Kış mevsimi başladığında, dolunay fotoğrafçılığı da iyiden iyiye zorlaşıyor. Üstelik benim gibi sınırlı bir manzaranız ve kısıtlı bir görüş açınız varsa adeta dua eder duruma geliyorsunuz. Kullandığım mobil uygulamada dolunayın konumunun binanın tam tepesinde ya da diğer cephesinde olduğunu görünce insanın bütün hevesi de isteği de kaçıyor. “Tıpkı cebimde en güzel kelimelerle yanına gittiğimde genellikle başıma geldiği gibi.” O yüzden bu ay gökyüzünde bir dolunay fotoğrafı yerine, Pınar‘ın masasından güzel bir rengi paylaşıyorum. Bazen çok derin anlamlar aramayı bırakıp sadece güzele “güzel” diyebilmek için bunu yapıyorum.
Geçtiğimiz gece, rüyamda eskiden çalıştığım yeri gördüm. Kapıdan girmemle bambaşka bir yere geldiğimi anlamam bir oldu. Üstelik ne alakaysa yanımda eşim de vardı. Binanın içi o kadar değişmiş ki adeta bir labirente dönmüş. Tüm odalar yıkılmış, açık ofis sistemi olmuş. Bazı yerleri paravanlarla bölmüşler. Tanımadığım bir sürü insan vardı. Kendi kendime “Yahu o kadar sene çalıştım, bir tane bile tanıdık kalmamış mı?” diye hayıflanırken çok sevdiğim bir arkadaşımı gördüm ve yanına gittim. Çok sevindi, mutlu oldu. “Gel birlikte dışarı çıkalım, burası beni çok bunalttı” dedim. Bu esnada yanımdan eşim kayboldu. Bunun üzerine arkadaşım dedi ki “Merak etme, kızların yanına gitmiştir“. Onu ararken bu sefer de arkadaşımı kaybettim. Telefonla aramaya çalıştım ancak aksilik telefon çekmiyordu. Çok ama çok bunaldım bir anda. Nihayet böyle bir bunalımın esaretinde uyanıverdim. Bu benim kötü bir özelliğimdir. Bilinçaltımdan atamadığım, yarım kalmış, eksik kalmış ya da içten içe aşık olduğum şeyleri sürekli rüyamda görüyorum. Sivrihisar gibi mesela 🙂 Haftada en az bir kere Sivrihisar’ı görürüm. Tüm dağların esareti altında, ormanla kavuşmuş ve biraz kıyıda köşede bırakılmış halde. Bilinçaltım, bazen “gerçekleri yaşadığım ve hayatın kendisi olan” diğer bir boyutmuş gibi geliyor. Hayret!
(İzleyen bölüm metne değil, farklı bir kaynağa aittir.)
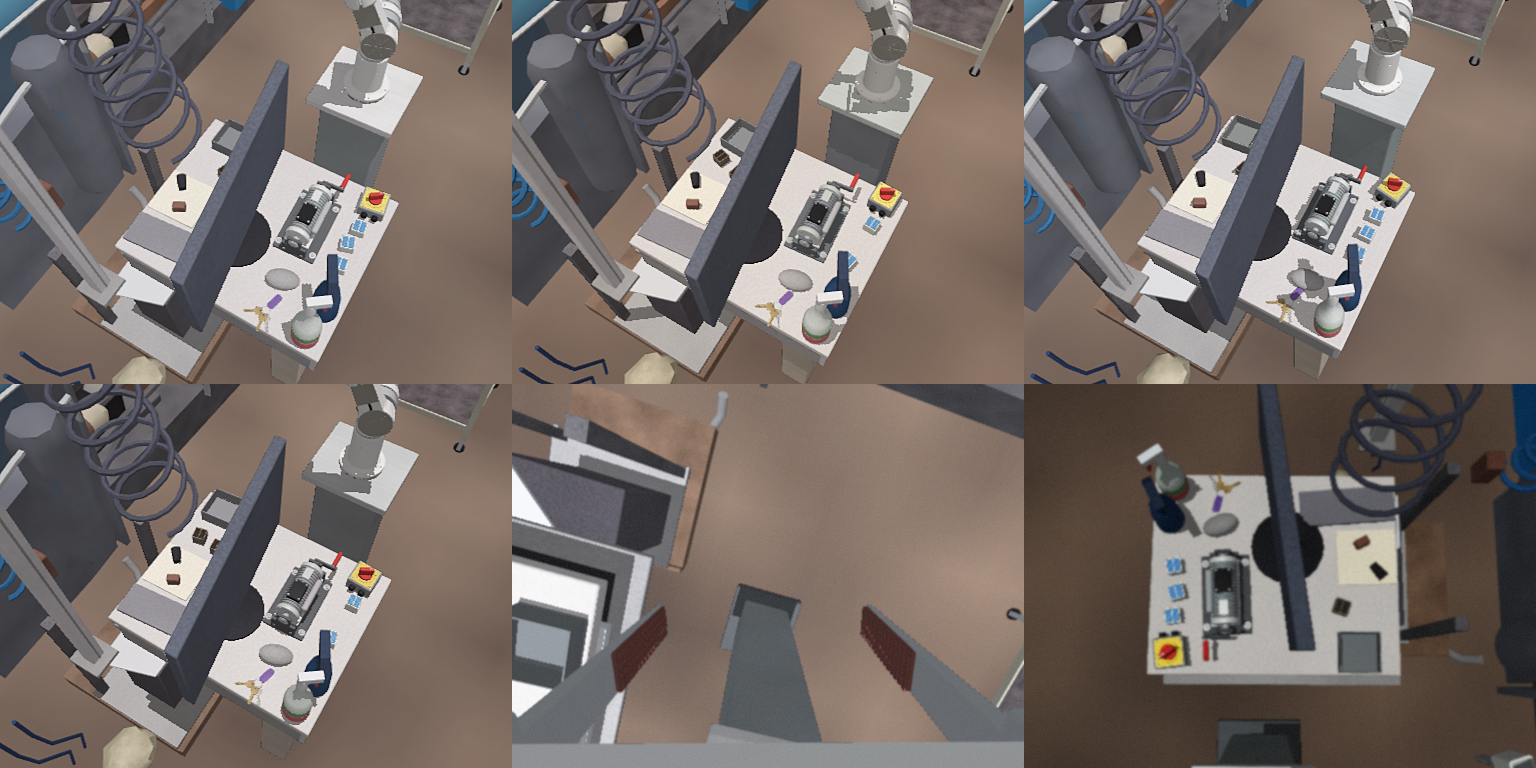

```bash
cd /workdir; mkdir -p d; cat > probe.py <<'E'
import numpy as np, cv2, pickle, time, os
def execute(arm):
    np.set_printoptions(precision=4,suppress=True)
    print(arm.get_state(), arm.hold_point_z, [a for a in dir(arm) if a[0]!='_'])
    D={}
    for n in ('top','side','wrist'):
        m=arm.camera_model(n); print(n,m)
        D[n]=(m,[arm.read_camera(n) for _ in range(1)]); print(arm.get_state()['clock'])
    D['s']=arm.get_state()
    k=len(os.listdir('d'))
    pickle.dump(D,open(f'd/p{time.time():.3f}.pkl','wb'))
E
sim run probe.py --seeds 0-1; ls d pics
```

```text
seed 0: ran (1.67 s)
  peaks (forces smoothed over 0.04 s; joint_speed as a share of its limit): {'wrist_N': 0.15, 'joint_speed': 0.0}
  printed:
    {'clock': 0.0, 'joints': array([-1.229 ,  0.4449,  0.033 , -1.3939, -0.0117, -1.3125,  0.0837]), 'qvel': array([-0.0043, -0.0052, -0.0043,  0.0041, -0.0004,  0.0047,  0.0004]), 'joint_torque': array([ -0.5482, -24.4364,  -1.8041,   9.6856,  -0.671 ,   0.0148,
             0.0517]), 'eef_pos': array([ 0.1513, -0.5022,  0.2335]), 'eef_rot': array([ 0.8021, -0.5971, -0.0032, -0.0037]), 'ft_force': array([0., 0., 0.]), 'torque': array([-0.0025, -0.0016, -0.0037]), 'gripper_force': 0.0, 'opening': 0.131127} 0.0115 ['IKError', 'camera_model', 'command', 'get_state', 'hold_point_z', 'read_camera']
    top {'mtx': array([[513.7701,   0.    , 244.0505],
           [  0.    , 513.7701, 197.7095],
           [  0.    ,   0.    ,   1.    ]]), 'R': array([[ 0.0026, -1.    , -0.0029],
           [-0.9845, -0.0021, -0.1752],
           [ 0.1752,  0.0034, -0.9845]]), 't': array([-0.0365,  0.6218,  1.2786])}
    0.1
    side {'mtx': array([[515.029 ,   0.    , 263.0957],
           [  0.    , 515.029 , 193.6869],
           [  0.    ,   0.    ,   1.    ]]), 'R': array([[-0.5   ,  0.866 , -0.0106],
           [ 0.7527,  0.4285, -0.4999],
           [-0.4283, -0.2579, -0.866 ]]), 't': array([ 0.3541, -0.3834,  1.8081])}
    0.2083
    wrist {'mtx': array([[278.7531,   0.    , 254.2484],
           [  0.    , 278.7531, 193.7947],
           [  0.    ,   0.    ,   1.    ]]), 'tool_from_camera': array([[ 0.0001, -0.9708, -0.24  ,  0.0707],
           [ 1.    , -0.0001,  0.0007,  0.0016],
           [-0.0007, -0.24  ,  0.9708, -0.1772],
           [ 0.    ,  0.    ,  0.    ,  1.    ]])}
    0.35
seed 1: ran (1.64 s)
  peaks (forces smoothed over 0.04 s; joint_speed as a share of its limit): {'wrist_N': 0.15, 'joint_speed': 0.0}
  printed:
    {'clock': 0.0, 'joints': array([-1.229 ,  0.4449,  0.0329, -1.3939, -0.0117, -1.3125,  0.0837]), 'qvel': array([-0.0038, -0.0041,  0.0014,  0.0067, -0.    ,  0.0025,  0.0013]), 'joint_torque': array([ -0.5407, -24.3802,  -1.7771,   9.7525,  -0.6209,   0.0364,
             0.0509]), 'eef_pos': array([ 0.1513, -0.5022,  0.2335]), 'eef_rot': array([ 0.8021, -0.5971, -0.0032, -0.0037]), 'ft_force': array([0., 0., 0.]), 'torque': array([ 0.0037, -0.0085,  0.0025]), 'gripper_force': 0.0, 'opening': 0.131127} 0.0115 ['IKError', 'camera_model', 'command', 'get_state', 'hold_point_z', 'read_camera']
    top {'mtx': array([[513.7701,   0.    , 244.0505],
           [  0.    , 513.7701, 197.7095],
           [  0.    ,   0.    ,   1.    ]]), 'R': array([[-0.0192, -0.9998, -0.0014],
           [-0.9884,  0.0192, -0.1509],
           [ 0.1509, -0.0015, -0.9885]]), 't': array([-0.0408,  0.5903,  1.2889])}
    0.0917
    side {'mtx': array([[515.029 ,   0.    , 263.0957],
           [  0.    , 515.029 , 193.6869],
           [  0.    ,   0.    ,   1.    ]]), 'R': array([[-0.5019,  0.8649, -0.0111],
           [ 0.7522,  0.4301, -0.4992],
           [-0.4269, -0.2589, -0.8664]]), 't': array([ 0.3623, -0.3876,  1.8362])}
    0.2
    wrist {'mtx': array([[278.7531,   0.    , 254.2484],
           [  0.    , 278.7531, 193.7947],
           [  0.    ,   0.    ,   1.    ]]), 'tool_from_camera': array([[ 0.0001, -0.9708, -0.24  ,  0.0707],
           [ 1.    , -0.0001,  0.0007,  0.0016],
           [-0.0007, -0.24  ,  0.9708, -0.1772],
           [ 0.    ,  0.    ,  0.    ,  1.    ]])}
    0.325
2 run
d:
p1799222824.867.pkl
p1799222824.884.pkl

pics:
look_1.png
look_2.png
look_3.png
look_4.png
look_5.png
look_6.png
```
Yılın en uzun gecesi, teknik olarak yılın en karanlık gecesi de oluyor. Bu karanlık geceyi Mert‘in aydınlık yüzüne uzun uzun bakarak geçirmek istiyorum. Dünya’nın derdini görmemiş gözlerine, hüznün henüz kırıştırmadığı alnına, unutulmanın ızdırabından uzak dudaklarına bakacağım. Pek bir sevimli oldu şu sıralar, kendi tosbiğim diye söylemiyorum. Sabahları karanlığa uyanıyorum. Karanlıkta çıkıyorum. Son birkaç haftadır iş yerine yürürken ve hava hala aydınlanmamışken, Kat 3 Daire 8 podcast‘i dinliyorum. Her sohbetin başlangıcında Anıl‘ın sesinden bir doğa üstü /gerilim/korku hikayesi dinliyorum. İş yerine ulaştığımda hafif bir gergin oluyorum bu yüzden. İtiraf etmek gerekirse bu his çok hoşuma gidiyor.
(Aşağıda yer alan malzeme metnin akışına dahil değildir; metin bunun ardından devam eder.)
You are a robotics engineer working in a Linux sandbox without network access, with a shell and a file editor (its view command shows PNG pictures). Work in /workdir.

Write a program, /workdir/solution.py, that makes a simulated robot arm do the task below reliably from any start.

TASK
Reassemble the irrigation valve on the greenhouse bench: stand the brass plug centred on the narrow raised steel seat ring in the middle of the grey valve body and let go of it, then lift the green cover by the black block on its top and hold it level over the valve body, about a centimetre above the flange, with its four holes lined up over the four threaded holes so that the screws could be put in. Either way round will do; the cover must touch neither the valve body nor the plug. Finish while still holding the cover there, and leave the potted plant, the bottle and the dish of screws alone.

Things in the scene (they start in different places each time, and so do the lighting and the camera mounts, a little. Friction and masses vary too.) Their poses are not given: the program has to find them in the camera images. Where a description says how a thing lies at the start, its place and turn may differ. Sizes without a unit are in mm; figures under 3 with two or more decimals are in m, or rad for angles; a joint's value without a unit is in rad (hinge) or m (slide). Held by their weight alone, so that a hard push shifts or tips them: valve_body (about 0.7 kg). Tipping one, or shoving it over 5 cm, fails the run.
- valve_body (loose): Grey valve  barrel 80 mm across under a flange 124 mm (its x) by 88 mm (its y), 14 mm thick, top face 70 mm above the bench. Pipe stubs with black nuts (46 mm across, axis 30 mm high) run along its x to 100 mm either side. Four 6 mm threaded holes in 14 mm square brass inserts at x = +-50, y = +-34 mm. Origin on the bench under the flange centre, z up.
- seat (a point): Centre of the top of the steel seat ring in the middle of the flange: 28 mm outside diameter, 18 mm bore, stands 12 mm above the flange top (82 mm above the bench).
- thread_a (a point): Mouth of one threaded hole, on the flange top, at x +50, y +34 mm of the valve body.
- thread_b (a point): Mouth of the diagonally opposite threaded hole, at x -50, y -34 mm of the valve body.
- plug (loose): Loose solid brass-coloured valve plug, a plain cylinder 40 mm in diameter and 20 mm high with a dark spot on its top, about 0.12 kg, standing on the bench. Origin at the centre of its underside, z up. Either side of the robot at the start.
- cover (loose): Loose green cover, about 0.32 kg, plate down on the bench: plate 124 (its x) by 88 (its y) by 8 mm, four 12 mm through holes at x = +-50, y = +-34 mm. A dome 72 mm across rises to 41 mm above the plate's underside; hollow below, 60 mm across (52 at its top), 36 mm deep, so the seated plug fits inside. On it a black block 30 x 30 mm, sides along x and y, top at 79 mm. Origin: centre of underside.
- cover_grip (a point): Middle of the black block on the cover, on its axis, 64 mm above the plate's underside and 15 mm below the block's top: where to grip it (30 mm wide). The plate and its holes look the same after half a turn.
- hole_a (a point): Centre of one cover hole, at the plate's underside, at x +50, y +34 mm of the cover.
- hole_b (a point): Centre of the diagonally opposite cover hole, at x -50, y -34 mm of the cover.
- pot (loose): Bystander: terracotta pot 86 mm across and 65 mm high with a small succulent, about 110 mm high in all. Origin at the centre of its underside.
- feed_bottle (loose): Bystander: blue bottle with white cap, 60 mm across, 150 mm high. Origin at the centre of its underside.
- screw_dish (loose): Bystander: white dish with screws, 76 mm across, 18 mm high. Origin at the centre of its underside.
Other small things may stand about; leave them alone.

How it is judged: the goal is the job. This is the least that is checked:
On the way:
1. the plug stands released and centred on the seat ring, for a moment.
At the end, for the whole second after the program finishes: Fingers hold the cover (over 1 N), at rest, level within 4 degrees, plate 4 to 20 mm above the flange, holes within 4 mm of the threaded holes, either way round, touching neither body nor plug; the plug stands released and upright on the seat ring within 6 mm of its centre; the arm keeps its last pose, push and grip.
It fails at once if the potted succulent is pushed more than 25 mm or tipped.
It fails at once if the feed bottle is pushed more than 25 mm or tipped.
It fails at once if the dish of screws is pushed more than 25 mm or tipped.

Yıl bitiyor dolunayım. Yazılmayı bekleyen birkaç yazı kaldı. Bu yıl bitmeden yayımlanacak son yazıları da tembellik etmeden yazıp yetiştirmem lazım. Sonra zaten bir My Resort geleneği olan “Yılımın Özeti” yazısını yazacağım. 2021 yılı yine senden binlerce kilometre uzakta geçti. En iyi objektif bile ancak eteğindeki tozları gösterebilir. Sana nasıl daha yakın olabiliriz ki?